Sometimes adults assume children should be kept away from funerals or memorials, but many children want the chance to say goodbye. Offer the choice, and describe what will happen. For younger children, you could suggest a way for them to take part – like placing a flower down, drawing a picture, or lighting a candle.

 

If a child doesn’t want to attend, that’s okay too. There are many other meaningful ways to honour a loved one. You might create a memory box together, look at photos, share stories, or plant something in their memory.

 

Grief doesn’t follow a set timeline

 

There’s no set duration for grief. A child might seem “fine” for weeks, then suddenly become tearful or anxious months later. This can often be seemingly random, or due to an environmental reminder (e.g., seeing Nana’s scarf).

 

Be prepared for grief to resurface, allow it to be present.

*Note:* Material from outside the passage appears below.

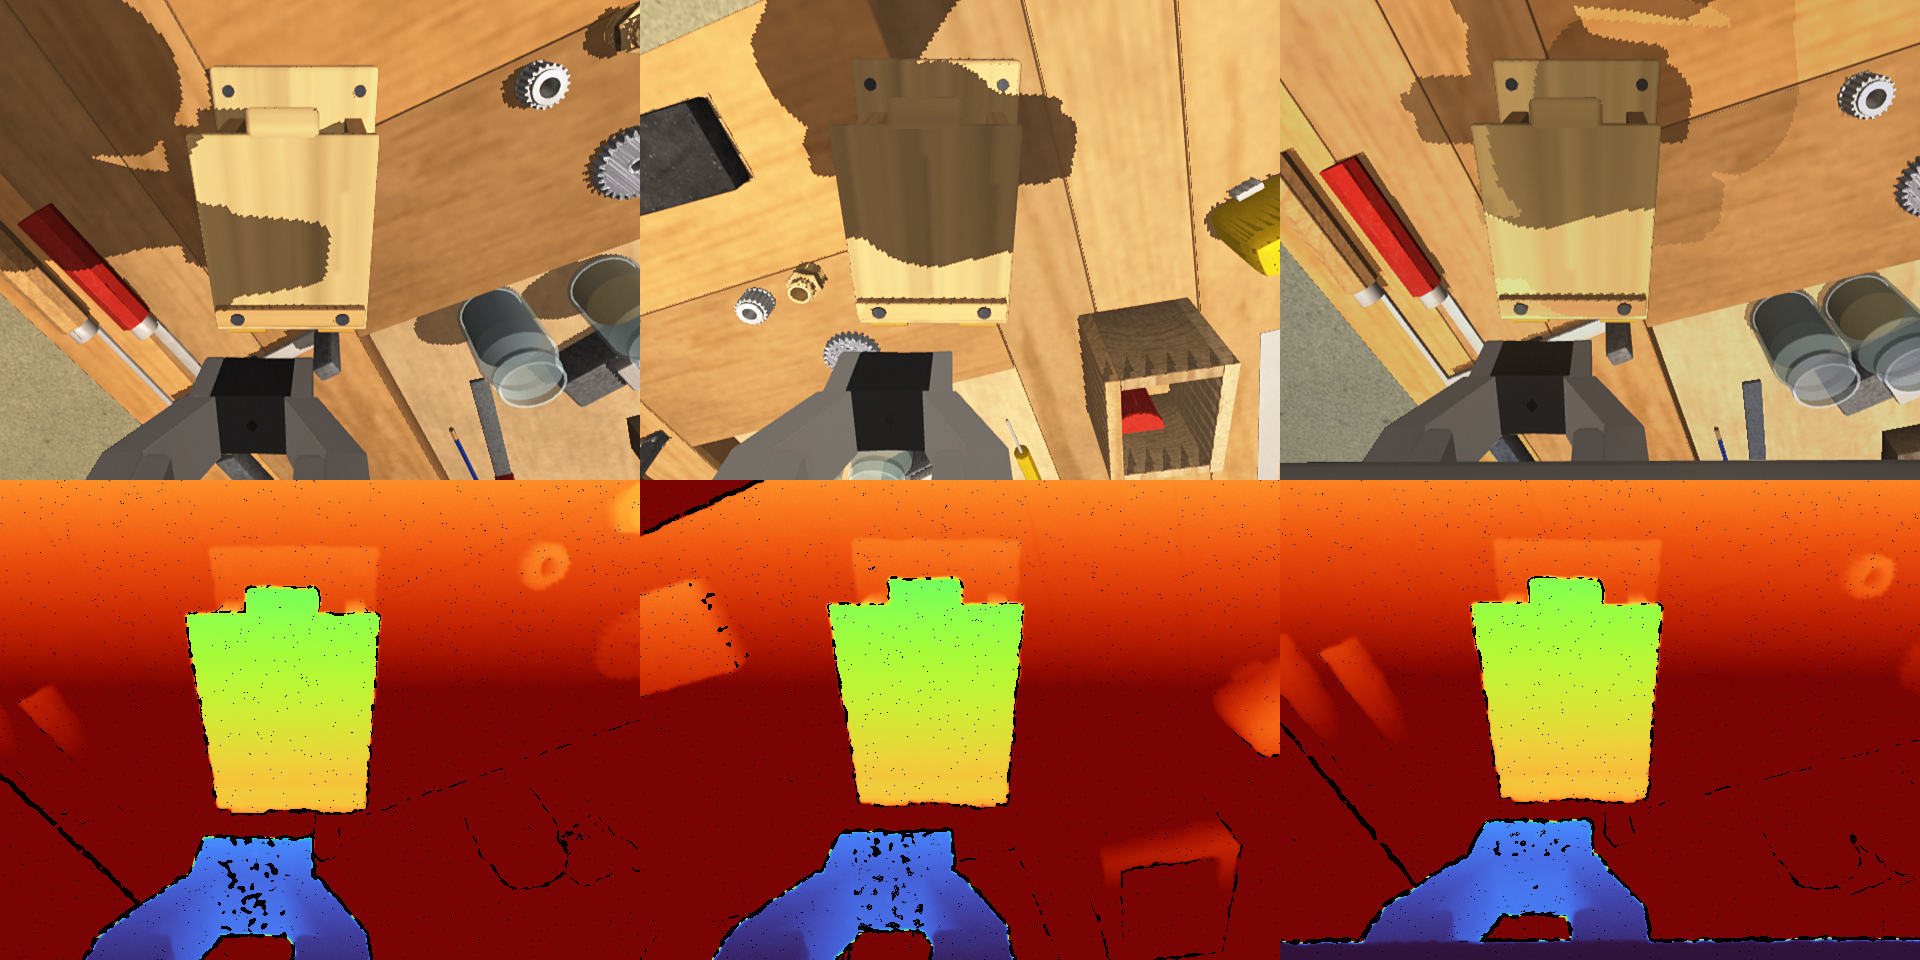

You might notice signs in their behaviour (e.g., sleep problems, more emotional outbursts, school refusal) that suggest they’re still processing what happened. 

 

If you are concerned about the intensity of your child’s grief, or it is having a significant impact on their day-to-day functioning, you might then  consider seeking support from a professional like a psychologist or therapist.

 

Our final thoughts

 

Death is often hard to talk about. As adults, we can have a strong drive to shield children from its reality – but when we speak about it with honesty, warmth, and openness, we actually help them feel more in control and able to cope. We show them that even in the face of sadness, their feelings are held by us with care, and that is the most important message we can give them in the face of loss.